Bisogna stendersi sul lettino?

Che cosa può fare lo psicologo per i miei problemi?
Il  mio problema è di natura fisica o si riduce tutto al pensiero?
E' tutto nella mia mente? Nella mia testa?
Per quale motivo non sono in grado di fare una cosa?
Ho paura di... mi puoi aiutare? Mi può aiutare?
Con solo le parole si possono risolvere dei problemi?
Non mi piacciono i  medici, so che voi siete diversi. E' vero?
Non è che riempite la testa di balle, di frottole, di parole campate in aria?
Leggete nella mente?
Tu che hai studiato (se c'è confidenza) lei che ha studiato (se la confidenza è ancora da venire) avete già capito tutto di me?
Cosa vuol dire..
Non lo so proviamo?
Quanto dura la cura?
Bisogna stendersi su un lettino?
Su un letto?
Lei è dietro, tu sei dietro? (vedi sopra riguardo il grado di confidenza)
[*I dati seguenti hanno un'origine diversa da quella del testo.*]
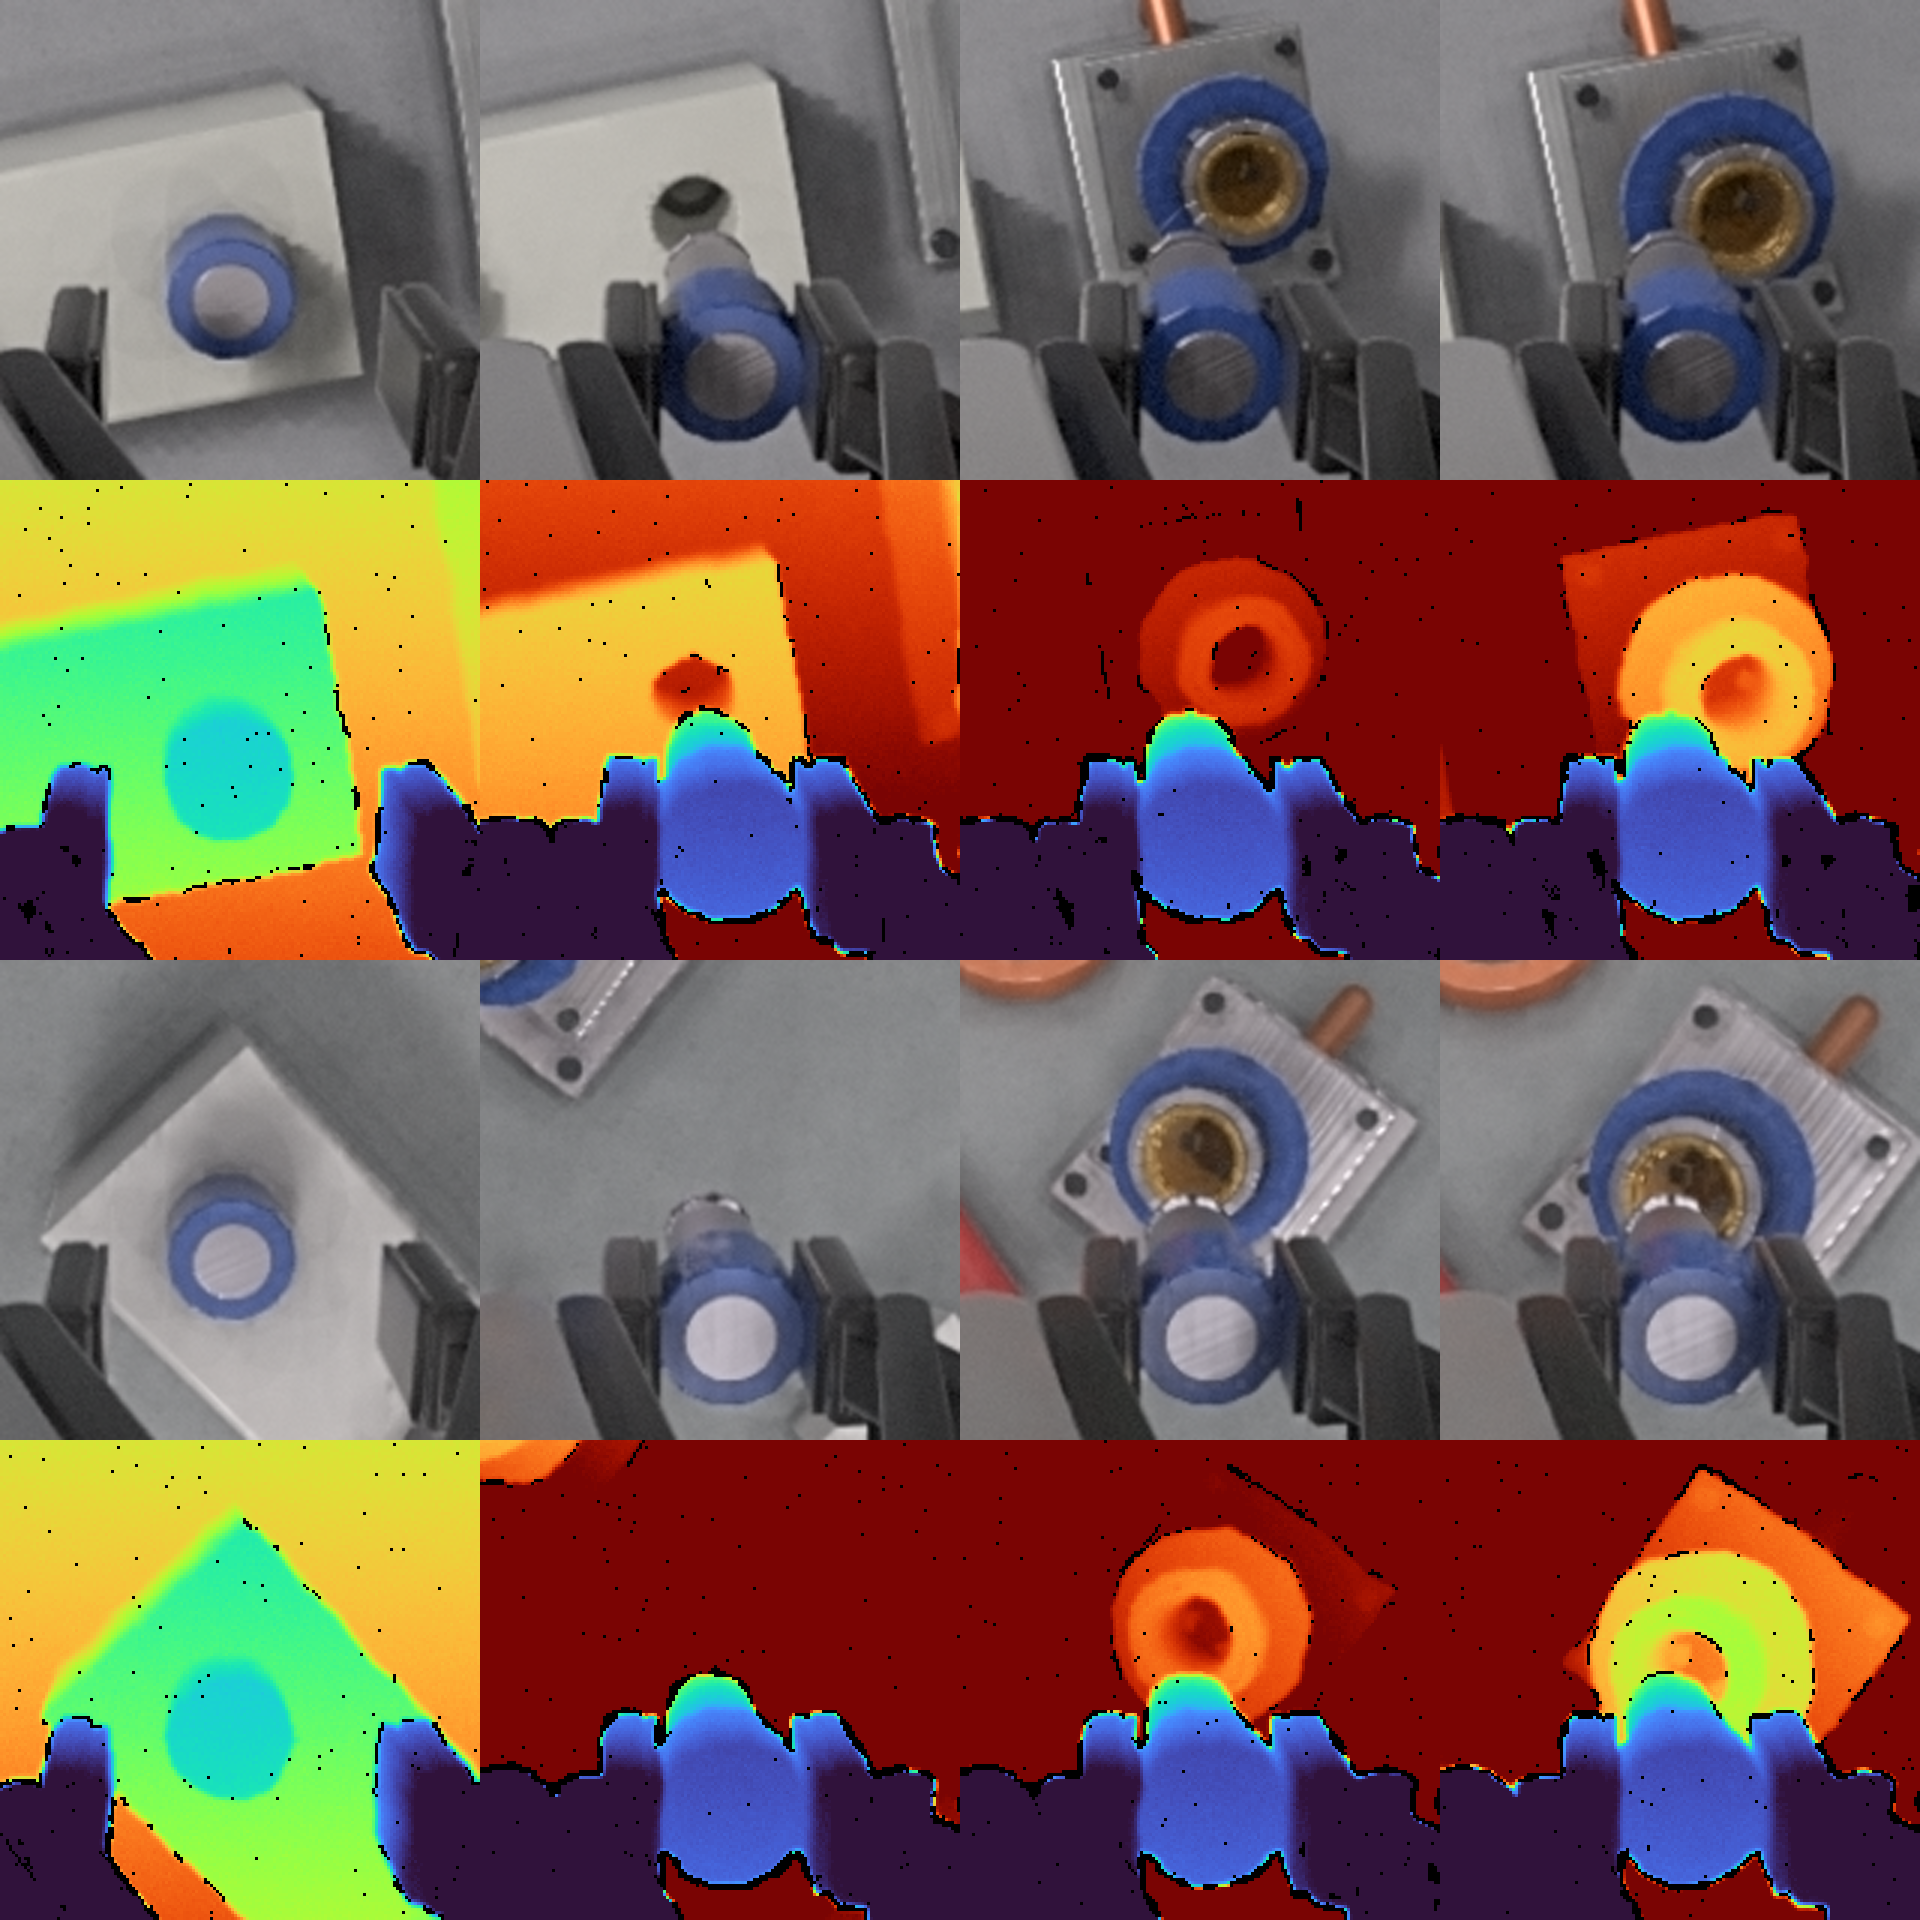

Bene. Queste sono solo alcune delle molte domande che ci troviamo ad affrontare solo prima di intraprendere un percorso di sostegno o di cura. Ci si confronta con la diffidenza, comprensibile delle persone, della gente che soffre è ha bisogno di aiuto. Il dolore e lo sconforto, prima di arrivare nello studio, arriva qui, nel primo contatto. Non importa il mezzo di espressione, sia esso una telefonata, un messaggio, una mail, nell'era della tecnica, il mezzo viene meno, rimane il contenuto, il significante. Cogliere questa dimensione, senza pregiudizi è importante per dare la giusta collocazione alla richiesta d'aiuto: che cosa ci sta dicendo la persona con "lei è dietro"?
Con "leggete nella mente?" Indipendentemente dalla nostra risposta, che se non è banale ovvero sminuente, è sempre valida e autentica, la domanda apre la porta dello studio. Da inizio alla conoscenza reciproca, alla possibilità di aiuto. 
Proviamo, noi specialisti, a prestare maggiore attenzione alle domande che possono risuonare scontate o, perchè no, bislacche, perchè ci dicono già qualcosa di chi abbiamo di fronte. Se poi il rapporto si tradurrà in operatività concretizzandosi in un percorso, allora si proseguirà insieme, altrimenti resterà comunque uno scambio che ci porteremo dietro per noi. Del resto se una persona ci chiede una cosa, l'ha sentita e l'ha fatta sua, ed ora la ripropone a noi. 
Padroneggiare uno scambio con chi cerca aiuto, forse ancora in modo inconsapevole, ancora prima di varcare le soglie dello studio è indispensabile per strutturare in seguito il cammino.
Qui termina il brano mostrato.